Decisão do TCE/PR é considerada ilegal. Athletico terá de respeitar convênio tripartite e pode ter que pedir Recuperação Judicial. É o caso da grande dívida do clube paranaense. Temos a decisão
A ação popular é de autoria de Fabio Bento Aguayo e patrocinada pelo escritório Casagrande Advocacia, especializado na área de compliance empresarial, subscrevendo a inicial os advogados Jorge Augusto Derviche Casagrande, Juliana Sanine Ponich Vaz Casagrande, Felipe de Sá e Andressa Liz de Sampaio.
Em detalhada inicial, foi demonstrado que o TCE/PR decidiu sobre matéria completamente fora de sua competência, a despeito de pareceres técnicos contrários a área técnica e do Ministério Público de Contas, e impôs, por meio de procedimento de denúncia, despesa milionária ao Erário. Algo nunca antes visto no sistema de tribunais de contas.
A referida decisão, que curiosamente não sofreu resistência ou recursos no tribunal competente por parte do Governador ou do Prefeito, “salvou” o CT do CAP a ir a leilão em processo onde é exequente a Fomento do Paraná, pois fundamentou pedido de suspensão no STJ. A expectativa era de que a medida “forçasse um acordo” e quem pagaria todo o pato seria o contribuinte.

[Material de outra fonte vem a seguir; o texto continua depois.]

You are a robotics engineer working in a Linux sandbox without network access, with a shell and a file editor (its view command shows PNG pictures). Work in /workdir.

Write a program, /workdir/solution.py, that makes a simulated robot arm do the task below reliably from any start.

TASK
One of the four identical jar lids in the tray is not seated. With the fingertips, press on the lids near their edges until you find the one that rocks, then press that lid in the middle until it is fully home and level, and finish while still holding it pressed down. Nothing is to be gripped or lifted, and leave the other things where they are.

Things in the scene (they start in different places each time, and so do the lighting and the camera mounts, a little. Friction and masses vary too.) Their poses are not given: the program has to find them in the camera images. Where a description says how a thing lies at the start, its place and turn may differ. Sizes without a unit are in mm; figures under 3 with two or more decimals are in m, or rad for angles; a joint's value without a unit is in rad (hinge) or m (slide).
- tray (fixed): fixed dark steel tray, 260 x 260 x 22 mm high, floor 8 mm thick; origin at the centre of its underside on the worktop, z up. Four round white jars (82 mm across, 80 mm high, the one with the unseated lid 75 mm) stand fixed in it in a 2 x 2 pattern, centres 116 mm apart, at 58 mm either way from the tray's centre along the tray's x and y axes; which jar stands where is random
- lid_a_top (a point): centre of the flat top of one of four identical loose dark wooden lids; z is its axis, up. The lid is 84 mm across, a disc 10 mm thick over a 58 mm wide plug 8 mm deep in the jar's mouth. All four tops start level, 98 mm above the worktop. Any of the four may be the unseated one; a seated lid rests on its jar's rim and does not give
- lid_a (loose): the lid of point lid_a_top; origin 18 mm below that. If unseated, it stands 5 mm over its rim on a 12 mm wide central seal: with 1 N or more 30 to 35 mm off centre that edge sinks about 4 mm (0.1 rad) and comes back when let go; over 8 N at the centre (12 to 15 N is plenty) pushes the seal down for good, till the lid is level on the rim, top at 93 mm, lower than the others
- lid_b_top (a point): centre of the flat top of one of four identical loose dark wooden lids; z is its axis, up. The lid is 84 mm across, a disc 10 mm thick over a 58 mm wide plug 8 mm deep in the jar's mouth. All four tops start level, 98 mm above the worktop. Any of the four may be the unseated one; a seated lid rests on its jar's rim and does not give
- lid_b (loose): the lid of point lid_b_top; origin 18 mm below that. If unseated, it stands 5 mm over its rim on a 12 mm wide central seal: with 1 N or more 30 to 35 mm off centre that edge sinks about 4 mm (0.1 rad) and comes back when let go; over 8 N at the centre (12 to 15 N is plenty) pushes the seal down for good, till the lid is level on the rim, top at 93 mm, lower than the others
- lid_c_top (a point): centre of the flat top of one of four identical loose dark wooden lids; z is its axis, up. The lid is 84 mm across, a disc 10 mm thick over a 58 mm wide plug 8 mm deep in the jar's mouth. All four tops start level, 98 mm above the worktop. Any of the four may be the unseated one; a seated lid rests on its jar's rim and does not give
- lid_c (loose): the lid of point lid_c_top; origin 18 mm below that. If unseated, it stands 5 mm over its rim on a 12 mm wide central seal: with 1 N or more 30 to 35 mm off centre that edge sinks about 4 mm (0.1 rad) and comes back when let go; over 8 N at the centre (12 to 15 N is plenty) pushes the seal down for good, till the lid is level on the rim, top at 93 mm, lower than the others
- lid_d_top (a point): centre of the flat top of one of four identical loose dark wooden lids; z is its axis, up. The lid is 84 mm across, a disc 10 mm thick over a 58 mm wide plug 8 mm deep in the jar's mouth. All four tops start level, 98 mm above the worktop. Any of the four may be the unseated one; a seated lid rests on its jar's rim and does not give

O Promotor de Justiça da Primeira Vara da Fazenda Pública, Henrique Cesar Alves Cleto, concordou com a procedência do pedido liminar, que foi acolhido pela Juíza Rafaela Mari Turra, que determinou a suspensão da eficácia da decisão do TCE/PR e todos os atos subsequentes nela baseados.
Segundo a juíza: “Logo, não se pode sacrificar todo o sistema jurídico que rege os princípios aplicáveis à Administração Pública (art. 37, CF) e os princípios aplicáveis aos contratos administrativos (extensíveis aos convênios), a pretexto de obviar futuro e incerto dano ao erário, quando, em verdade, se cria uma obrigação antes inexistente aos entes públicos, provocando aumento de despesa não autorizada por lei e sequer acordada mediante contrato ou convênio, mediante proposta irrestrita de pessoa jurídica de direito privado e eu seu próprio benefício, pessoa esta que, diga-se, nem sequer cumpriu as obrigações originalmente assumidas no Convênio já extirpado.”
Segundo a juíza, o procedimento de “denúncia” que deu origem a decisão foi uma forma do CAP manejar tutela de interesses particulares e não iniciar um procedimento de fiscalização por parte do TCE/PR. Portanto, o TCE/PR estaria usurpando a competência do TJ/PR ao proferir a referida decisão.
Com isso, o Athletico fica sem outras opções, considerando que o convênio que já teve seu prazo extinto há quase sete anos, tendo decaído qualquer direito do CAP em revisitar seus termos.
A dívida total, com juros e correções, pode chegar a casa dos 400 milhões de reais, o que somado ao retorno da marcha do processo de execução da Fomento do Paraná pode empurrar o CAP a uma situação de insolvência e uma possível Recuperação Judicial.